THE STRUCTURE OF INTERLAYER WATER IN VERMICULITE

Neutron diffraction, in conjuction with substitution of deuterium (D) for hydrogen (H), has been used to determine the structure of interlayer water in sodium- and nickel-substituted vermiculites. We have measured the intensities of the (00l) Bragg reflections as a function of relative humidity and H/D content, up to l = 30. Difference analysis has then been used to obtain separate density profiles, rho(z), for both the hydrogen atoms and the oxygen atoms plus the clay sheets. Ni-vermiculite was studied at 84% relative humidity, while Na-vermiculite was studied at both 88% and 30% relative humidity. At these values the layer spacings are 14.40, 14.96, and 11.78 angstrom, respectively. We find that each interlayer nickel ion is coordinated octahedrally to 6.0 water molecules. All of these water molecules are oriented to form a strong hydrogen bond to the adjacent clay surface. We also find that extra water is located close to the clay layers. This additional water is situated within the hexagonal rings of SiO4 and AlO4- tetrahedra, which comprise the clay surfaces. In the 14.96 angstrom phase of Na-vermiculite there are an average of 4.9 interlayer water molecules per cation. About half of these water molecules are oriented to form a hydrogen bond to one of the clay surfaces.
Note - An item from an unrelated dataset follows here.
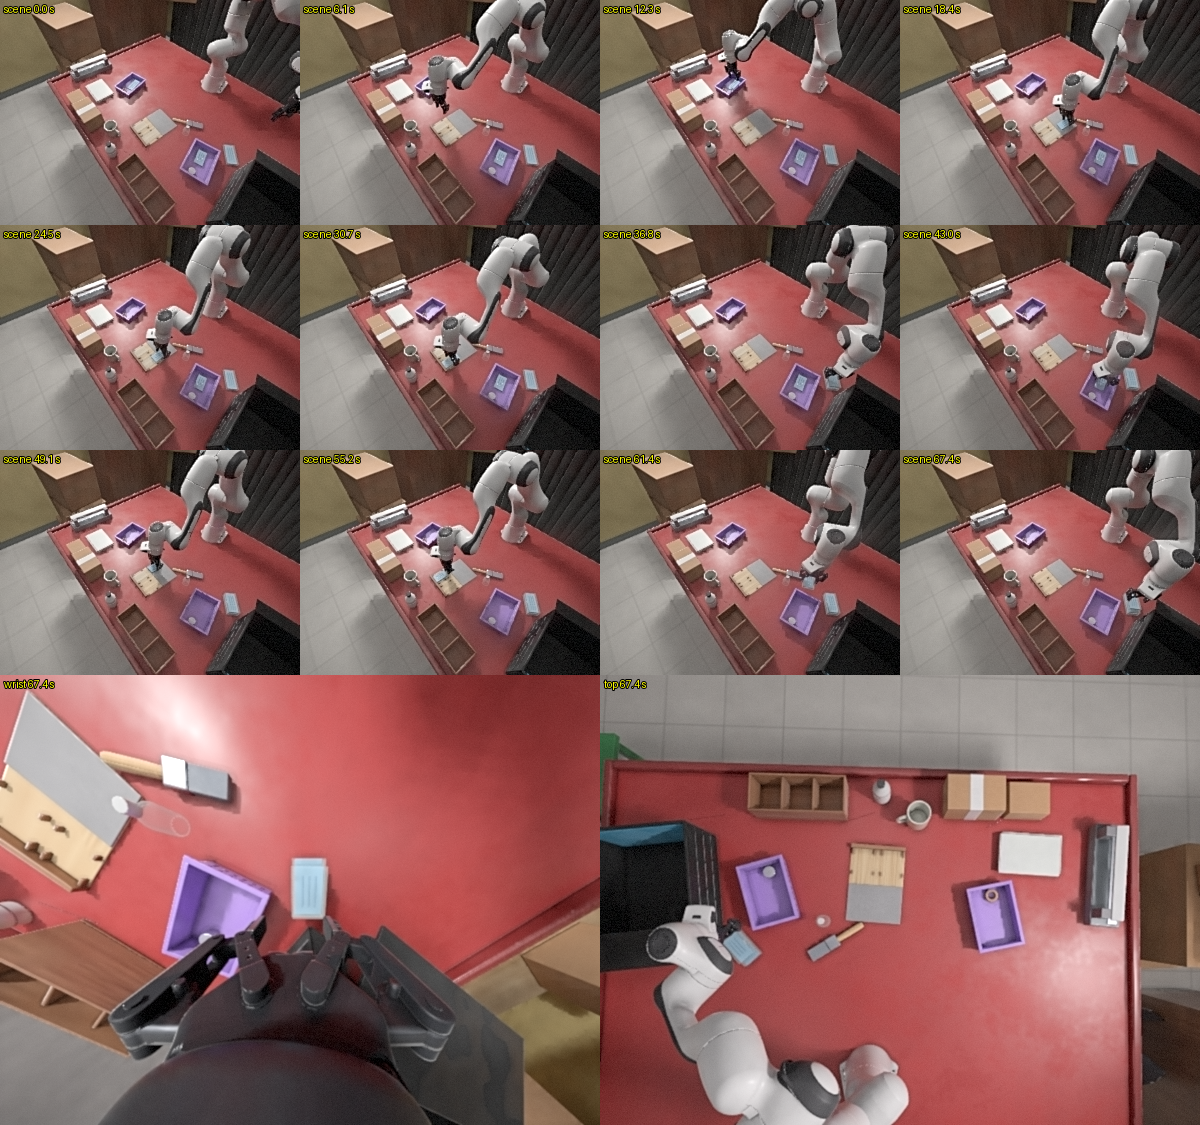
Additional water is found close to the clay surface, occupying the same hexagonal ring sites as in 14.40 angstrom Ni-vermiculite. In the 11.78 angstrom phase of Na-vermiculite there are an average of 2.1 water molecules per interlayer cation. The oxygen atoms of these interlayer water molecules are found close to halfway between the layers, while the hydrogen atoms are directed towards one of the adjacent clay sheets.